The two Earth-mages accompanying Messy, Rayni, Petra, Marra Falk, and the dozen-odd armed men and women with them Shaped, and the center of the stone barrier keeping them from entering the square withered and crumbled apart with the hiss and tinkle of sand and small stones falling to the cobbles. The scene that greeted them as they peeked around the remains of the wall was one of confusion and destruction.
The Waystone still stood, goddess be praised. The building that was the administrative heart of the Splinter, however, did not. The tall stone building lay fallen, its bricks, timbers and roofing tiles piled and scattered halfway across the square. Beyond it figures moved about urgently, too indistinct in the darkness for Messy to even Inspect but shouting in alarm. And while Messy couldn’t see what was going on, Rayni and Marra could.
Of the two, Marra was the first to speak, a pained whisper of, “Tober! I can’t see Tober!”
Looking at the dark mass of the collapsed building between them and the Waystone, Messy expected Marra to run right on out. She was prepared to try and stop the woman from doing just that. Marra, however, was not that reckless, no matter how upset she might be. She might be her husband’s secretary now, but Messy knew that she was an experienced Delver, and Delvers could be careless or experienced, but seldom both. Instead of rushing forward, Marra took command.
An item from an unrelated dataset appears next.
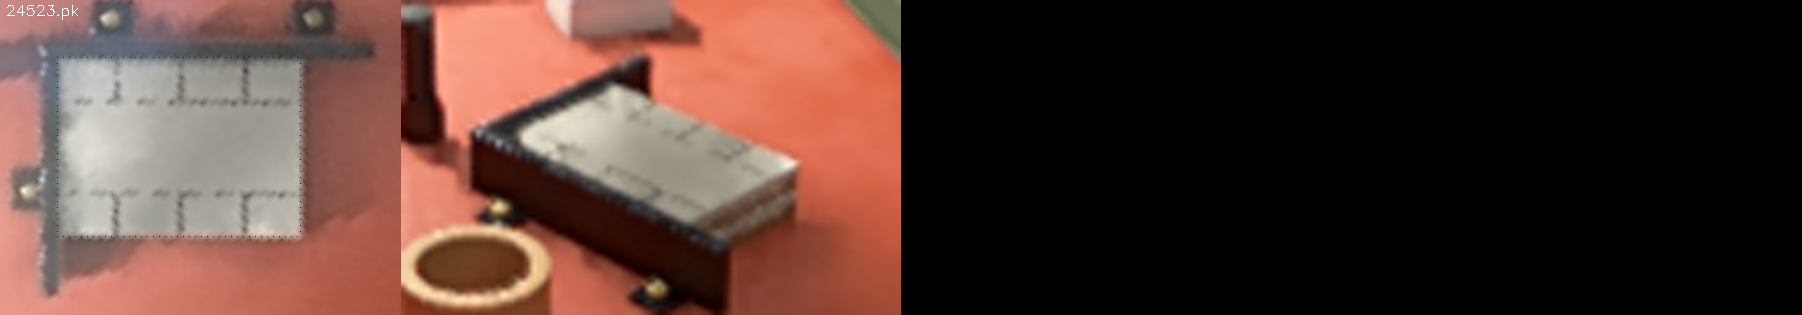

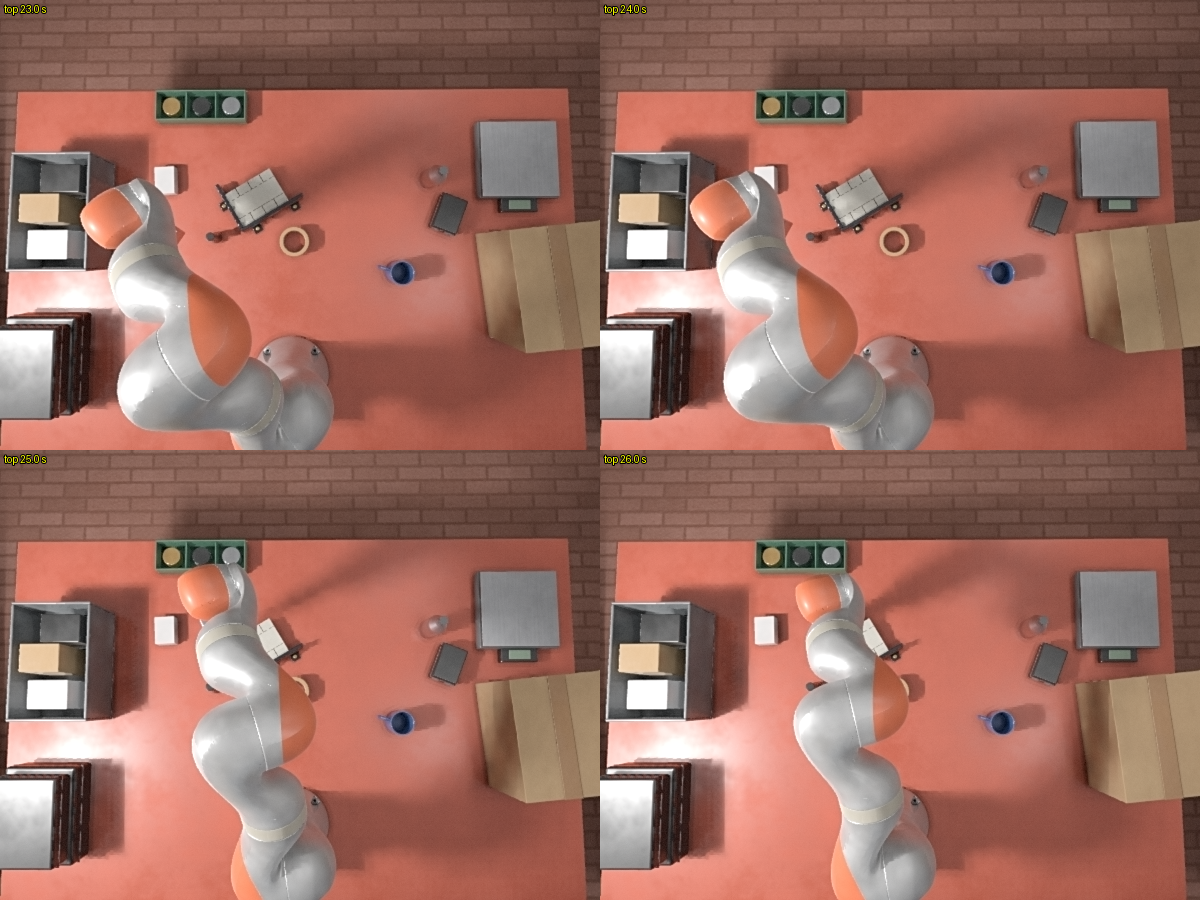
As they all ducked back behind the remaining slabs, she whirled on Rayni and Petra. “You two! You’re in a Party with Tober, correct? Is he alive?”
“A moment.” There was a momentary pause, and Petra’s eyes unfocused as she looked at her Party roster. “Yes. Yes, he is!”
Marra let out a huge sigh of relief. “Oh, thank the gods. Then let’s keep it that way! We don’t know where he and Pirta are, but they can’t have left the square!”
Messy’s thoughts again went to the rubble. She couldn’t have been the only one, as Marra continued, “It’s possible, perhaps even likely, that the captains are… somewhere under the remains of Administration. But we can’t dig them out with enemies holding the square. We need to get Karti and the Earthbreaker out. Ideas?”
“Um… we may not have to do anything,” Rayni said. She was poking her head out, looking across the square.
“What’re they doing?” Messy asked in a low tone as Marra joined Rayni.
“They’re taking cover,” Marra said. “Some behind the Waystone, some behind more raised stones. With their backs to us. They’re not even looking this way. Someone’s attacking them from the other side!”
“So… do we wait them out?” one of the men asked hopefully.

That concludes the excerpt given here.